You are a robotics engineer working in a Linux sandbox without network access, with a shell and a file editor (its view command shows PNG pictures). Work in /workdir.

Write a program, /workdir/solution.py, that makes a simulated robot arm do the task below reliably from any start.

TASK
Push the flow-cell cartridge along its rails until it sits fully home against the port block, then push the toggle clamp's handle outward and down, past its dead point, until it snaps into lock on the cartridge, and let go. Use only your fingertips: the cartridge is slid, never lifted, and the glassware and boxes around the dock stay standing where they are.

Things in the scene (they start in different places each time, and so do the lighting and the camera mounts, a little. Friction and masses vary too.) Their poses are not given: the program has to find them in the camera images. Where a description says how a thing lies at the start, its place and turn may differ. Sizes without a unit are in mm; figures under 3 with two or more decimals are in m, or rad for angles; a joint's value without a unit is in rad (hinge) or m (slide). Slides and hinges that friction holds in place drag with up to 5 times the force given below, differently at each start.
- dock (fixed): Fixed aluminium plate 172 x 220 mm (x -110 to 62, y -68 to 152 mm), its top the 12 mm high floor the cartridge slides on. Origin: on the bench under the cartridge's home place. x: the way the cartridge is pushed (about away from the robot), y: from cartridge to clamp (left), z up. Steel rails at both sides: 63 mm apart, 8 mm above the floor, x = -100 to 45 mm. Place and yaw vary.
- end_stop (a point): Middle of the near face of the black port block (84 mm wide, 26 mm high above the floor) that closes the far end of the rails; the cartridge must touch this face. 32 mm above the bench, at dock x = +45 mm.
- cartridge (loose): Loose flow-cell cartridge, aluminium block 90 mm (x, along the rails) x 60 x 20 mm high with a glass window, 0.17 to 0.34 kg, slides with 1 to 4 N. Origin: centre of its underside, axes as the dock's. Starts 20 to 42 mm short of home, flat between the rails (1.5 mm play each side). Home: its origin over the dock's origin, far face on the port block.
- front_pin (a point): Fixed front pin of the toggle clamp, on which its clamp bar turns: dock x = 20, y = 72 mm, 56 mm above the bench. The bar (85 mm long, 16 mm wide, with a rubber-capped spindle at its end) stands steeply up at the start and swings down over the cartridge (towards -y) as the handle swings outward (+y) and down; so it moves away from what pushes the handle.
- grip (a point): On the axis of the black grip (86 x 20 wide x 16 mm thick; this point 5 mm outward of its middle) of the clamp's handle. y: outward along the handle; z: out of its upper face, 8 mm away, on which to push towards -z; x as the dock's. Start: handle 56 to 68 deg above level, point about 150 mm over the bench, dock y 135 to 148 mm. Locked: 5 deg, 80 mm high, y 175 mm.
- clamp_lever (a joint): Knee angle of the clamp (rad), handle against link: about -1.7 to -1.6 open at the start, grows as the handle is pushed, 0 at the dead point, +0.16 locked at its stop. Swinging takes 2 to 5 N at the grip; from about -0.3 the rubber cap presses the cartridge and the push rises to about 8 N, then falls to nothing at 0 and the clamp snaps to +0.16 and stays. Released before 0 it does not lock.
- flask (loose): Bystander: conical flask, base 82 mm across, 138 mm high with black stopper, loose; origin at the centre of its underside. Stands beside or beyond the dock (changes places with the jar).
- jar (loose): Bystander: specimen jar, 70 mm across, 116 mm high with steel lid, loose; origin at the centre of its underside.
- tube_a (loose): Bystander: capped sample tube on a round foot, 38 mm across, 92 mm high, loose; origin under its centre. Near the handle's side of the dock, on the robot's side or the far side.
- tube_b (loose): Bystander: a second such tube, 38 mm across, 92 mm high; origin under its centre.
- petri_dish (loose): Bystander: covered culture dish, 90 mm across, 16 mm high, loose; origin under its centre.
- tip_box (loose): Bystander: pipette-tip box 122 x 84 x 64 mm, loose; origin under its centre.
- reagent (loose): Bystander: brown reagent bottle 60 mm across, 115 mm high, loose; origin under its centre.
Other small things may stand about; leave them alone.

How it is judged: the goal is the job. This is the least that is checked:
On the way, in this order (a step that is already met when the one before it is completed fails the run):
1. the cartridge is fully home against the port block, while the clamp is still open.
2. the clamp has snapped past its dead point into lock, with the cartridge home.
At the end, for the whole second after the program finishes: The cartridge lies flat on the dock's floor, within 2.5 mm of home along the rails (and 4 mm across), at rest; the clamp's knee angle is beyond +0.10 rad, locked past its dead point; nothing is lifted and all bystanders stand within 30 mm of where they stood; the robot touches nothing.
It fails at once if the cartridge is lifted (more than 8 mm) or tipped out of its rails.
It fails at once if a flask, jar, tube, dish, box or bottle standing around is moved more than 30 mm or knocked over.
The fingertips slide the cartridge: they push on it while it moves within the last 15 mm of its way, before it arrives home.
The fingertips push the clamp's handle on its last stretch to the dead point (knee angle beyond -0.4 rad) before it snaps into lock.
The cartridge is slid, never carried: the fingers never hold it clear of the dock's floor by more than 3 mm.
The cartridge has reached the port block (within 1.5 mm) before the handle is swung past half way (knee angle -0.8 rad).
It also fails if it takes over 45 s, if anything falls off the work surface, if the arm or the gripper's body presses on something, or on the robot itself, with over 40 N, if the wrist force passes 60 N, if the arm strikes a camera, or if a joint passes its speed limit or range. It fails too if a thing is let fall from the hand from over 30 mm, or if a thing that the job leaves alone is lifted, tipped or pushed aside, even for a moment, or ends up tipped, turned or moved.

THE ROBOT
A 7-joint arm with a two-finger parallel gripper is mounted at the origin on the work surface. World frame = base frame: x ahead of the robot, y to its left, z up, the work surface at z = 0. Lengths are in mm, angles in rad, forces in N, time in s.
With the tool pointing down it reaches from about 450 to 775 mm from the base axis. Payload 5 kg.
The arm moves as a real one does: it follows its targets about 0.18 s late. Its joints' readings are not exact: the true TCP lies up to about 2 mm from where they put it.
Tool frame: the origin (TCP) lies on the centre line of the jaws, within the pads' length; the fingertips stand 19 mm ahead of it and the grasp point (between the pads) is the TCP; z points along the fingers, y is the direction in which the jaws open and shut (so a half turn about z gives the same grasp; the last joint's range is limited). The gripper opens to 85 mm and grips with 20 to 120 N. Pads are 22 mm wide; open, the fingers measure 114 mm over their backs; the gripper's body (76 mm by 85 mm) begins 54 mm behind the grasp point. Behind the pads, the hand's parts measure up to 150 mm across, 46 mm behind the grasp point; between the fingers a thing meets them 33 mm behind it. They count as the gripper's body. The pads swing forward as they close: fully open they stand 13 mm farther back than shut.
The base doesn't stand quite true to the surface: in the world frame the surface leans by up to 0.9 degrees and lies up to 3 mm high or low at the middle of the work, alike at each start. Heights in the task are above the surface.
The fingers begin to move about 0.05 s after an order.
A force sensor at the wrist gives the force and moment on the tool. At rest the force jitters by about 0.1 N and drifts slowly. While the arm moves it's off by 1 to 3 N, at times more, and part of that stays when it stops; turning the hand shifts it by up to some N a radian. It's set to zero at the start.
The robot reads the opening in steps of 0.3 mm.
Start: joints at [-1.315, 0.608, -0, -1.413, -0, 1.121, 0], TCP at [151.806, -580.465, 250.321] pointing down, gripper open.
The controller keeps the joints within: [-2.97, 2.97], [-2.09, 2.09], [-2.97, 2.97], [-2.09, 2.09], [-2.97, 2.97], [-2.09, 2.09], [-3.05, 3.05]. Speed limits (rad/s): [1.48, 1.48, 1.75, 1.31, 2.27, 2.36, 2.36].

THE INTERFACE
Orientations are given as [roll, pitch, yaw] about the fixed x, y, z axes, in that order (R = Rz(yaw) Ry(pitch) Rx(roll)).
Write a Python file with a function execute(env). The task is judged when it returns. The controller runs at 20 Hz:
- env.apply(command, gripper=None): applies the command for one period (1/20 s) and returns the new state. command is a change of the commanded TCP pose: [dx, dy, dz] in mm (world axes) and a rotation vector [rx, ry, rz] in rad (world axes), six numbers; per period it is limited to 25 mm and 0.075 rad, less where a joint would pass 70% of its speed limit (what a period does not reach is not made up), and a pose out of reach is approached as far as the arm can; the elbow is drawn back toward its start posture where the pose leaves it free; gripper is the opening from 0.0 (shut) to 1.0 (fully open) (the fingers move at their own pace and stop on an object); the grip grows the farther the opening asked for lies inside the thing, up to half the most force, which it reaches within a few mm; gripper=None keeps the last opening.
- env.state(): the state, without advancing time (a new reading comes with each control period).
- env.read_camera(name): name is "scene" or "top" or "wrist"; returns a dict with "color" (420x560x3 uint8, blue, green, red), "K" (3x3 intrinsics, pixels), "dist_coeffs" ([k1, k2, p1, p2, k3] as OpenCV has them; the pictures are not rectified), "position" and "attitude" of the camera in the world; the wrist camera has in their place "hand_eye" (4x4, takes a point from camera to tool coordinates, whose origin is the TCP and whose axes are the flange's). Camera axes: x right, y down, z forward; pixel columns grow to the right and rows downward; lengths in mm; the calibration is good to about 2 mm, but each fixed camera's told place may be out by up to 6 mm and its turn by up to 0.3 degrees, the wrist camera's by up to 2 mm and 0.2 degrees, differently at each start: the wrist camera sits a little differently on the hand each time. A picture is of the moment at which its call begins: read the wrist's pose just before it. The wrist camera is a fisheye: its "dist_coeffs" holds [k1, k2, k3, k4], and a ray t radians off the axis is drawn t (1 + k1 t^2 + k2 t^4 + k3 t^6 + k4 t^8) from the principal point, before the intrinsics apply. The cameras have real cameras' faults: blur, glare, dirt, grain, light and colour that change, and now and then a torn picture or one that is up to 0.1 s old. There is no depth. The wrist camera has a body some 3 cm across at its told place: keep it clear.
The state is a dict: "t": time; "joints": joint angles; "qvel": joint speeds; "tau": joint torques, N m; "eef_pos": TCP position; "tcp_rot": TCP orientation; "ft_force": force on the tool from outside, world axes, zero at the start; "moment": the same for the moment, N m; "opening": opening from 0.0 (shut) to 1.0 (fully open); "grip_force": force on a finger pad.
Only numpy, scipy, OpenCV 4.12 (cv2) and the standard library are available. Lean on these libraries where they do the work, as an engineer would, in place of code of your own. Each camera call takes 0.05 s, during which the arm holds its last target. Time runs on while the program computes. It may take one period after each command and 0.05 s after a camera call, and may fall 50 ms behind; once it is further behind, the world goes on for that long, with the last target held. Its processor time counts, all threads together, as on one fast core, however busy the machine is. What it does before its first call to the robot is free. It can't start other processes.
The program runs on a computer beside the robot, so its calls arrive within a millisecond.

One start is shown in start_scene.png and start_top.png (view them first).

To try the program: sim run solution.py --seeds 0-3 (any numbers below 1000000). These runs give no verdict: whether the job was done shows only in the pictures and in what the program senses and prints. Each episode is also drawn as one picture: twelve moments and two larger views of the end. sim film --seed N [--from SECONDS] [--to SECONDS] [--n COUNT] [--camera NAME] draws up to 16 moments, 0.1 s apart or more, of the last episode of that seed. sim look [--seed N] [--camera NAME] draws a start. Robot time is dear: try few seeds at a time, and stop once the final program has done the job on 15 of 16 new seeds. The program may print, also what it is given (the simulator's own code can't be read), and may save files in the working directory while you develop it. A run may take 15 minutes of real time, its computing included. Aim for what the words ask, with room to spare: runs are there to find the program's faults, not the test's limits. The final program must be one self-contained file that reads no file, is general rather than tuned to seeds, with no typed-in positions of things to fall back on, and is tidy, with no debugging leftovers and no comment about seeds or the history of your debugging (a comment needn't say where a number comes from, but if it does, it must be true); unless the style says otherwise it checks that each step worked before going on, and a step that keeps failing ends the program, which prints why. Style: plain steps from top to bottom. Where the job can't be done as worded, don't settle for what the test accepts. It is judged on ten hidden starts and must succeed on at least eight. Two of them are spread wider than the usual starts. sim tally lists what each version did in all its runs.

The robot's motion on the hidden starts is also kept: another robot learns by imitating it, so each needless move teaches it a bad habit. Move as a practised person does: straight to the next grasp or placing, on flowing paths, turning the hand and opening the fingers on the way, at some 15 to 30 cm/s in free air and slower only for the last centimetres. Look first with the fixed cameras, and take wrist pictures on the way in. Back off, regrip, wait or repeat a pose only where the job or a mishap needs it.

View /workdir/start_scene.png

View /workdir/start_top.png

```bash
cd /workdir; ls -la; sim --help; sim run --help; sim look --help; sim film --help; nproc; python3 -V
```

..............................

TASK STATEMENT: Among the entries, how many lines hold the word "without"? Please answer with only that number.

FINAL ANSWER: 3